If you want to match nested square brackets, you need to specify exactly what is valid when nested. For instance, you could say that square brackets can be nested when enclosed within quotes.
This is a little border-line for a regexp, since it depends on a context, but still...
#\[(\](?=")|[^\]])+\]
should do it.
The idea is to mention a closing square bracket can be part of the parsed content if followed by a double quotes, as part of the end of an attribute.
If that same square bracket were anywhere within the attribute, that would be a lot harder...
The advantage with lookahead expression is that you can specify a regexp with a non-fixed match length.
So if the attribute closing square bracket is not followed by a double quote, but rather by another known expression, you just update the lookahead part:
#\[(\](?=</a>")|[^\]])+\]
will match only the second closing square bracket, since the first is followed by </a>".
Of course, any kind of greedy expression (.*]) would not work, since it would not match the second closing square bracket, but the last one. (Meaning if there are more the one intermediate ], it will be parsed.)

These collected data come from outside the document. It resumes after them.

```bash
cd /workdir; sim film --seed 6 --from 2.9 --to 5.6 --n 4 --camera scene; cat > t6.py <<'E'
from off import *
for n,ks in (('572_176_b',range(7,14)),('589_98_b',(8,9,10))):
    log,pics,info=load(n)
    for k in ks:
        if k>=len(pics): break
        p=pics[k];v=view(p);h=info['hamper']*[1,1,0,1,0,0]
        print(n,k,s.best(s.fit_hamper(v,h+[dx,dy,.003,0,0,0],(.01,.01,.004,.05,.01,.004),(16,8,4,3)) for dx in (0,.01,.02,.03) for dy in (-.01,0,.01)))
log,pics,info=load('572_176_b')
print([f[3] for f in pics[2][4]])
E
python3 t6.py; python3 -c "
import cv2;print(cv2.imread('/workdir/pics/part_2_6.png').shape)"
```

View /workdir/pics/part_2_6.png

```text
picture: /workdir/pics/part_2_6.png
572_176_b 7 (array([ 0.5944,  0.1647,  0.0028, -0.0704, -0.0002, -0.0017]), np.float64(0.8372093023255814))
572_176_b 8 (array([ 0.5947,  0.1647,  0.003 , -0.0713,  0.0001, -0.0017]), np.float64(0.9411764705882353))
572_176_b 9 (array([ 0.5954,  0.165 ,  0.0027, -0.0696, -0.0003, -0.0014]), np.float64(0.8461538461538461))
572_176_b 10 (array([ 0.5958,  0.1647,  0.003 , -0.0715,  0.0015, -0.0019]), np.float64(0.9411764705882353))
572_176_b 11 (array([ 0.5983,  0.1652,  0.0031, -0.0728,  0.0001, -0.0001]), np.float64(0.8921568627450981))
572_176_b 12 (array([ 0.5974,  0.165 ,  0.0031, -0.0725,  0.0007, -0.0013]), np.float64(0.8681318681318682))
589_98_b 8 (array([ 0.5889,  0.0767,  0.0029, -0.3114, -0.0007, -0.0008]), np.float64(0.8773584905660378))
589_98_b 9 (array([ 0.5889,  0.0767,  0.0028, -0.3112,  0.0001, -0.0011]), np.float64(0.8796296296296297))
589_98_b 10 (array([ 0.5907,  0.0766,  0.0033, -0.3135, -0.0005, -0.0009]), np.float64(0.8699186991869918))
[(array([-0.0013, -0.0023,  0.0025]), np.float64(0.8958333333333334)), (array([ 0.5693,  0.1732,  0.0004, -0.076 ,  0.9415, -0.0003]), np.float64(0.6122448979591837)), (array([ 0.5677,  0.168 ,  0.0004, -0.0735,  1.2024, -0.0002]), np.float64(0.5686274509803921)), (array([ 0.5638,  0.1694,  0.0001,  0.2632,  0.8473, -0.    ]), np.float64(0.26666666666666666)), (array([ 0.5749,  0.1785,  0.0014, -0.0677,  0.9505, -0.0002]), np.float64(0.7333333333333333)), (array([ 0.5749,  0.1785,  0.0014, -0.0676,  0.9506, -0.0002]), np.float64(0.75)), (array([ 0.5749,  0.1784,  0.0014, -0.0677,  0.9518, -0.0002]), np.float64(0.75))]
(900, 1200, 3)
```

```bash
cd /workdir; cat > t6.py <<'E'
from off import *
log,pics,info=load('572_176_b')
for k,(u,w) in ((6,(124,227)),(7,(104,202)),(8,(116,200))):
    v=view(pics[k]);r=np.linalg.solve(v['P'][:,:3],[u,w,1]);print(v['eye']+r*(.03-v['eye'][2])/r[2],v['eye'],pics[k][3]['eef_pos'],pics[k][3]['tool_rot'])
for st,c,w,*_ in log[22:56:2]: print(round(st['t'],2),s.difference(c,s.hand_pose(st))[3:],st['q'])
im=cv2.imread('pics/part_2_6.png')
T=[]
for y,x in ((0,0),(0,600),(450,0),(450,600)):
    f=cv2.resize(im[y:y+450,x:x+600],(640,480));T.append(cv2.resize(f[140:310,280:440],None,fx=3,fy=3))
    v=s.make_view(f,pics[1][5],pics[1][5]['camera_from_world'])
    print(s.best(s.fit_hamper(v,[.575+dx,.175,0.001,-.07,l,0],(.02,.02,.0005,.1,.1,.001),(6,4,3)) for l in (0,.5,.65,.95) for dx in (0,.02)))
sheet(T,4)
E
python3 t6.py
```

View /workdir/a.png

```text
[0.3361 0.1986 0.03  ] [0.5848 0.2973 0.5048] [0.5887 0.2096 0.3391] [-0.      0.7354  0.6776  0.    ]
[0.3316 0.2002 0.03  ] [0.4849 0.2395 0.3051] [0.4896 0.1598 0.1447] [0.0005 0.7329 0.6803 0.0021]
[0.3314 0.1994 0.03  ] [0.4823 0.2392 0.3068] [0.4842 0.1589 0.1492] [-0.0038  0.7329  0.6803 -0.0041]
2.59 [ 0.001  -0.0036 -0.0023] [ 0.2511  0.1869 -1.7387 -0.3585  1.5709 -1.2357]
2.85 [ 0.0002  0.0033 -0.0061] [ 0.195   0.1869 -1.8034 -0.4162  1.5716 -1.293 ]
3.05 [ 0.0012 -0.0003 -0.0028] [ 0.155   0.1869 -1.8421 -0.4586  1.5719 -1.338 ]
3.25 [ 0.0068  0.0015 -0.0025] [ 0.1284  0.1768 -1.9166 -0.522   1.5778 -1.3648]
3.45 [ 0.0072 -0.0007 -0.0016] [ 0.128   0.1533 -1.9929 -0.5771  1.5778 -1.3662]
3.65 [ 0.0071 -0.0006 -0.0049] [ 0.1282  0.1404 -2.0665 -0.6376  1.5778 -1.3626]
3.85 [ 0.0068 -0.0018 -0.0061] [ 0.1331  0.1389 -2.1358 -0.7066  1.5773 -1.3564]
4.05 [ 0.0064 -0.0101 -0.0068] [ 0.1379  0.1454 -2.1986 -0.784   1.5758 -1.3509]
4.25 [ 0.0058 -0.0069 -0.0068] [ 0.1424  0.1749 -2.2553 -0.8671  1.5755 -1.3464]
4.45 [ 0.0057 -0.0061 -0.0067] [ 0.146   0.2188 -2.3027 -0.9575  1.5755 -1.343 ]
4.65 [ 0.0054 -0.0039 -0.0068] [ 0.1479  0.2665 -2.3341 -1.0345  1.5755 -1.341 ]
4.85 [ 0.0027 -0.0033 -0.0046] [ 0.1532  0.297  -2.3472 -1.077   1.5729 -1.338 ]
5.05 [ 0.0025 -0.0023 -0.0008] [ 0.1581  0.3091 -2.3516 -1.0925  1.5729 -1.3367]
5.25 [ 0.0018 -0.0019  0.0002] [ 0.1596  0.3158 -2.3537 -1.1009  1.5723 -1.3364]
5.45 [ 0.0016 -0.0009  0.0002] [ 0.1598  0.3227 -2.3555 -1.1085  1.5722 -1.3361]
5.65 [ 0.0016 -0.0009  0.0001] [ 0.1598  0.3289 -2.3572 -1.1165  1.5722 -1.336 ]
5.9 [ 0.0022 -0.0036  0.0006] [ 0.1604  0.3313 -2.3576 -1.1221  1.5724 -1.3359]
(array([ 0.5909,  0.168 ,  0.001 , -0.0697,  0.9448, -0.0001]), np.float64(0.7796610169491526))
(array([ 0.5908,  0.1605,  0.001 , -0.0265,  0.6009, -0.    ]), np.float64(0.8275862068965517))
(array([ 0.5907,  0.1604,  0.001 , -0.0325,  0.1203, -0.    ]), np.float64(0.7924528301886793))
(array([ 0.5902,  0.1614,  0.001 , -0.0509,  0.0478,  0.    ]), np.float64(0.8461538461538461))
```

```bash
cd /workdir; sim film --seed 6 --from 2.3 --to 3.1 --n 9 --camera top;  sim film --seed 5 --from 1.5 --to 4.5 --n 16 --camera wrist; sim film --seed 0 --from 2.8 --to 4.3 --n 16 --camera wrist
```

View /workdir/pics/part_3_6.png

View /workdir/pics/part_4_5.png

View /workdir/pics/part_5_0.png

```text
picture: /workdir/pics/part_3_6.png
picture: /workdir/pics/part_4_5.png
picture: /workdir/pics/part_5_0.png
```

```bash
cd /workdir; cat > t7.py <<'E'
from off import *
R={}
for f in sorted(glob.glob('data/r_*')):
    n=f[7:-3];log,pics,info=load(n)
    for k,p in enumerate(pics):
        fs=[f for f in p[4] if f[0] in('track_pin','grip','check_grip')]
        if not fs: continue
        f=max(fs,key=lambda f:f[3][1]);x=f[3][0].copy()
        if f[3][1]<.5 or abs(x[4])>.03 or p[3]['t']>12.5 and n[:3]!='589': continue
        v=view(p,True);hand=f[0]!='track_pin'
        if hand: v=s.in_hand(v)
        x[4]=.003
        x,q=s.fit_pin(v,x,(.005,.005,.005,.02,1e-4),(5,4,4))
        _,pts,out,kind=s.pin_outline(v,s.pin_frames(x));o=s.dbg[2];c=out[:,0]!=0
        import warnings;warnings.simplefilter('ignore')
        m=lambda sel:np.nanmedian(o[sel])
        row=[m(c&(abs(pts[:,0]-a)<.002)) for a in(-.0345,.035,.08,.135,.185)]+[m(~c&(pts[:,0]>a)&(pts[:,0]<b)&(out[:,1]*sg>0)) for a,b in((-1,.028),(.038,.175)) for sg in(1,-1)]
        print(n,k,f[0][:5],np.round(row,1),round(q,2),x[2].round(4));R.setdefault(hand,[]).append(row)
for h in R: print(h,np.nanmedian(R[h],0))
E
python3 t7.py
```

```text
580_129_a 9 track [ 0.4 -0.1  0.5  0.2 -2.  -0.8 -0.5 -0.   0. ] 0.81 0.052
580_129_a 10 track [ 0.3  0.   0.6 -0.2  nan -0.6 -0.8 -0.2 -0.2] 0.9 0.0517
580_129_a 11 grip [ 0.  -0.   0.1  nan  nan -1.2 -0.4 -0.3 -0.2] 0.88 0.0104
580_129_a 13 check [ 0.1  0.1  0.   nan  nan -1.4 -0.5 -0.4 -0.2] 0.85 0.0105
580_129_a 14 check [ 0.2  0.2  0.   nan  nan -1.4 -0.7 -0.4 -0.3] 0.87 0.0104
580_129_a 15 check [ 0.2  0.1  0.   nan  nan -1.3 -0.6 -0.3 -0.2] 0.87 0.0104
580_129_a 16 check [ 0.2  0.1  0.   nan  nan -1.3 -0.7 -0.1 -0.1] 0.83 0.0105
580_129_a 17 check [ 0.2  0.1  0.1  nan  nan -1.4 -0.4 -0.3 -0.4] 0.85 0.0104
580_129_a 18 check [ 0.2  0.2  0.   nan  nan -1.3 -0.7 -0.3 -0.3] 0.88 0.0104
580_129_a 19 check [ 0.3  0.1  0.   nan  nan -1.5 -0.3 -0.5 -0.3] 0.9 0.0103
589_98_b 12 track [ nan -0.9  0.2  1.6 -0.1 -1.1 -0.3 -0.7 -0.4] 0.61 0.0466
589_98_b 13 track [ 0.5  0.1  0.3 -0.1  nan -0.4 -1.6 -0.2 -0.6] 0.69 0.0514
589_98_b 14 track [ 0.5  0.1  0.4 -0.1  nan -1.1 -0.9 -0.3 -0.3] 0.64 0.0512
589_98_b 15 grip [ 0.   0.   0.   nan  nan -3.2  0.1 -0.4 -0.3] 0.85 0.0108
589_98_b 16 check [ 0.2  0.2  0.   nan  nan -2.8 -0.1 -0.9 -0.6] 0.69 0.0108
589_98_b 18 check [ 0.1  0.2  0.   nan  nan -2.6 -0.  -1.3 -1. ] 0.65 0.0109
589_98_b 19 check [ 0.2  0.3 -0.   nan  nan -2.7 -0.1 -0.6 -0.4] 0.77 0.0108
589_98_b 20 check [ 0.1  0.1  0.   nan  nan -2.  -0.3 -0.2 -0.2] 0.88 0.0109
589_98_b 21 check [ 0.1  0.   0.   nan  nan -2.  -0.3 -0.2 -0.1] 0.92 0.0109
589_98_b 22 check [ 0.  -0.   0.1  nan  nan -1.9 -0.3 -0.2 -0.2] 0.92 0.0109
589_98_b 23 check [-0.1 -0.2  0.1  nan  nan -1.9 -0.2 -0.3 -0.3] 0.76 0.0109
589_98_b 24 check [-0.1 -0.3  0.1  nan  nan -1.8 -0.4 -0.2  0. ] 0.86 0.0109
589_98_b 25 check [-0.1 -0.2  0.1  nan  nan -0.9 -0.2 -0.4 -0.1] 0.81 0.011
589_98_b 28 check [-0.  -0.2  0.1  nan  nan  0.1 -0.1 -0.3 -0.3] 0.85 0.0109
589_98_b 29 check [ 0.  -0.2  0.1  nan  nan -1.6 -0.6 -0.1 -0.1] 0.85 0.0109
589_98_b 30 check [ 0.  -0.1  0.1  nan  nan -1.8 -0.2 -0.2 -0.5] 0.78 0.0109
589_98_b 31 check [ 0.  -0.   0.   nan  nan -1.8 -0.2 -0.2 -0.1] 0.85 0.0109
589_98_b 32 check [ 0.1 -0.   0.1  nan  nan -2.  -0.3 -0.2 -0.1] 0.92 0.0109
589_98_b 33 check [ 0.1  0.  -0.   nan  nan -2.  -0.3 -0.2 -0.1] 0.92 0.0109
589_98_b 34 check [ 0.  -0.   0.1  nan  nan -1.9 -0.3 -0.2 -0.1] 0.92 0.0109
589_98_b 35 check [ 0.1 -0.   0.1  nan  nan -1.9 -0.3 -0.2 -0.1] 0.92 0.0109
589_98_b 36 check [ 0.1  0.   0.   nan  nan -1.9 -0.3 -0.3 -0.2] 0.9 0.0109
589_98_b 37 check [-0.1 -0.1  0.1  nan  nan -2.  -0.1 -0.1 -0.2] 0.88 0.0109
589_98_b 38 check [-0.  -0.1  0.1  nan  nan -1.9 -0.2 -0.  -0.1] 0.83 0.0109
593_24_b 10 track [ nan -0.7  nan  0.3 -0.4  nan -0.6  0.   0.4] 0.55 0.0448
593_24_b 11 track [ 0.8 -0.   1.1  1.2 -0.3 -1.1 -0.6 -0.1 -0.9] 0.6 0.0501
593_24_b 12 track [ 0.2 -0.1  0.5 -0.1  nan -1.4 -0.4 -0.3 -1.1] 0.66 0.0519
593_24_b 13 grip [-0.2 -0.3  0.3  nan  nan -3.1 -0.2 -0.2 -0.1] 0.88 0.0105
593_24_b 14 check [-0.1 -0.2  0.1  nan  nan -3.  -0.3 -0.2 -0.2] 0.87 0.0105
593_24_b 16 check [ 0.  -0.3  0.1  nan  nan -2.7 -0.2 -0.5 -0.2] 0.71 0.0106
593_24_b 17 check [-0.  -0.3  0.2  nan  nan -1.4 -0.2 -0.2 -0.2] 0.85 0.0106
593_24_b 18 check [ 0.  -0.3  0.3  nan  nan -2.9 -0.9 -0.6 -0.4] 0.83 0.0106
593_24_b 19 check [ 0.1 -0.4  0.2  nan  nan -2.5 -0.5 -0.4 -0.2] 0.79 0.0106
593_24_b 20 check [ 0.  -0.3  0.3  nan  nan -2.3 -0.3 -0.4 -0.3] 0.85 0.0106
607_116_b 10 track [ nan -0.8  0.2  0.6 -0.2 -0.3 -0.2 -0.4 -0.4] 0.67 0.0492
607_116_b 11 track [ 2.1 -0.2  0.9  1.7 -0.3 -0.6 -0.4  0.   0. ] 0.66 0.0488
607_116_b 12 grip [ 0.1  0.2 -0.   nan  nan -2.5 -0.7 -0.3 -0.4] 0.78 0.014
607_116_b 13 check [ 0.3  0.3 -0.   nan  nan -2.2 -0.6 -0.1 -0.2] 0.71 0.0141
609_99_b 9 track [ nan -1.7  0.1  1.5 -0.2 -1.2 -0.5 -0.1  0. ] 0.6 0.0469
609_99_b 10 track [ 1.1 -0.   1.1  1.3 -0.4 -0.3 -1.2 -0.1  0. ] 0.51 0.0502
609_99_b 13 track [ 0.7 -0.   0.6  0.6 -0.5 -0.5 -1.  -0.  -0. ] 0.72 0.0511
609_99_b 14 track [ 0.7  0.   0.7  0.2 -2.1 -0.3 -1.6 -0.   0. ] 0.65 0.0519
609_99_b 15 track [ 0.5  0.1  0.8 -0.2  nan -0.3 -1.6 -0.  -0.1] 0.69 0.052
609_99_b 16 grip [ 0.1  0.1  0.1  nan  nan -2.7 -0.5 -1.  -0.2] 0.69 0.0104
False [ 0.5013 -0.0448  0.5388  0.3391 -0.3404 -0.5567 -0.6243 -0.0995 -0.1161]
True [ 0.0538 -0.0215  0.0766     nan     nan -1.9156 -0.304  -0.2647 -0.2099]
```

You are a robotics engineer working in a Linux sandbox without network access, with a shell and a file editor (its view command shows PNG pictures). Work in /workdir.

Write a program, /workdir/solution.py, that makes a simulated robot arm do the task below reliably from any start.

When I've done stuff like this before I've evaluated from the inner most matchable expression before stepping out to larger strings.
In this case your regex should probably try to replace $[FreeShipping] with it's value before evaluating the larger token containing the if clause.
Perhaps you can figure out a way to replace out the value token's like $[FreeShipping] before the ones without $ prepending the token
This is roughly but not exactly
http://en.wikipedia.org/wiki/Multi-pass_compiler versus http://en.wikipedia.org/wiki/One-pass_compiler
Writing this in one regex won't necessarily be any faster than looping over a few simple regex's. All regex's do is abstract string parsing.
If you're only expecting a single match in any given input you could simply allow for a greedy match:
/#\[.*\]/
If you're expecting multiples you have a problem because you no longer have regular text. You'll need to escape the inner brackets in some way.
(Regex is a deep subject - it's quite possible that someone has a better solution)
I'd be interested to lear if I'm wrong, but if I recall correctly, you cannot do this using regular expressions. This looks like a Dyck language to me and you would need a pushdown automaton to accept the expressions. But I must admit I'm not quite sure if this holds true for the extended form of regexp's like those provided by Perl.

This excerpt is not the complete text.